Additionally, work could begin more quickly on routine maintenance of existing infrastructure that has been deferred, sometimes for many years, because of lack of funding, Gunalan, the former ASCE president, told VOA.

“I know it’s easier to get excited about new projects, but agencies have been struggling for years to maintain their existing assets in good repair,” he said. “Maintenance of existing assets is probably something that can be done sooner than any new projects can come online.”

Medium term 

A number of major projects that have been in the planning phase — some for years — could begin construction within the next few years, even before the end of Biden’s first term in January 2025. 

“I would suspect in the next four years, we will start to see a lot of major infrastructure projects get under construction — and people will see that construction under way,” said Yonah Freemark, a senior research associate at the Urban Institute in Washington. 

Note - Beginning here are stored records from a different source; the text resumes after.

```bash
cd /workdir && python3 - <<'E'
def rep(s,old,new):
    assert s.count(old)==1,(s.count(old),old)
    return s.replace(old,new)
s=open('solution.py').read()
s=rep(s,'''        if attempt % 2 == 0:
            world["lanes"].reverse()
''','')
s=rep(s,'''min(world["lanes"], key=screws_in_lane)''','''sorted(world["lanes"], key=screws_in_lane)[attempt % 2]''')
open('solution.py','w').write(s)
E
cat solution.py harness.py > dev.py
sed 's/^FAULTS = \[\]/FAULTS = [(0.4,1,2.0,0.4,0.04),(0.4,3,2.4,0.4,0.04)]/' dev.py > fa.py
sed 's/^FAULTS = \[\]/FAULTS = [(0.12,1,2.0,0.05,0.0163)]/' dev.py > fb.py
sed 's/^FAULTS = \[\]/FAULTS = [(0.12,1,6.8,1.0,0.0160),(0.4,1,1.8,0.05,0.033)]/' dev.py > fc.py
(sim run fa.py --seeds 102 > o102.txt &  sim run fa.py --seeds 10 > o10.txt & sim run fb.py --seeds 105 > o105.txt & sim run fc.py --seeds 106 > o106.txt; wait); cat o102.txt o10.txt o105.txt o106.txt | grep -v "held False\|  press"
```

Some of those projects, he said in an interview, include the Gateway Tunnel, a new rail tunnel between New York and New Jersey; replacement of the Brent Spence Bridge, a badly overburdened link between Covington, Kentucky, and Cincinnati; a new rail bridge across the Potomac River connecting Washington, D.C., and northern Virginia; and a continuation of work on high-speed rail networks in California. 

“Americans will see all those projects under construction in the next few years,” said Freemark. “Unfortunately, we won’t see them open anytime soon.”

Biden will still promote the package 

The delay between his signing of the infrastructure bill into law and the beginning of major construction projects will not prevent the president from celebrating its passage. This week, he is expected to begin a series of visits to sites around the country that will benefit from the legislation. 

Biden was vice president when President Barack Obama signed the American Recovery and Reinvestment Act of 2009, an effort to stimulate the economy with a surge of investment in infrastructure projects. While the act generated significant spending on infrastructure, it took much longer to roll out than the administration expected.

The Obama administration did not make much of an effort to bring Americans’ attention to the Recovery Act’s projects when they did come on line, leading to criticism from fellow Democrats, who saw that as a missed opportunity.

Biden does not appear eager to expose himself to the same criticism. His infrastructure tour will be supplemented by appearances by multiple Cabinet secretaries across the country over the coming weeks and months, reminding voters of the projects that, if not under way, are at least on the way.

Biden’s first stop will be the Port of Baltimore on Wednesday. Backlogs at U.S. ports have been blamed for the current supply-chain problems that have left many goods difficult for Americans to find and have contributed to a sharp rise in inflation. A visit to the port will allow Biden to make the argument to Americans that his administration is taking action to at least begin resolving the problem.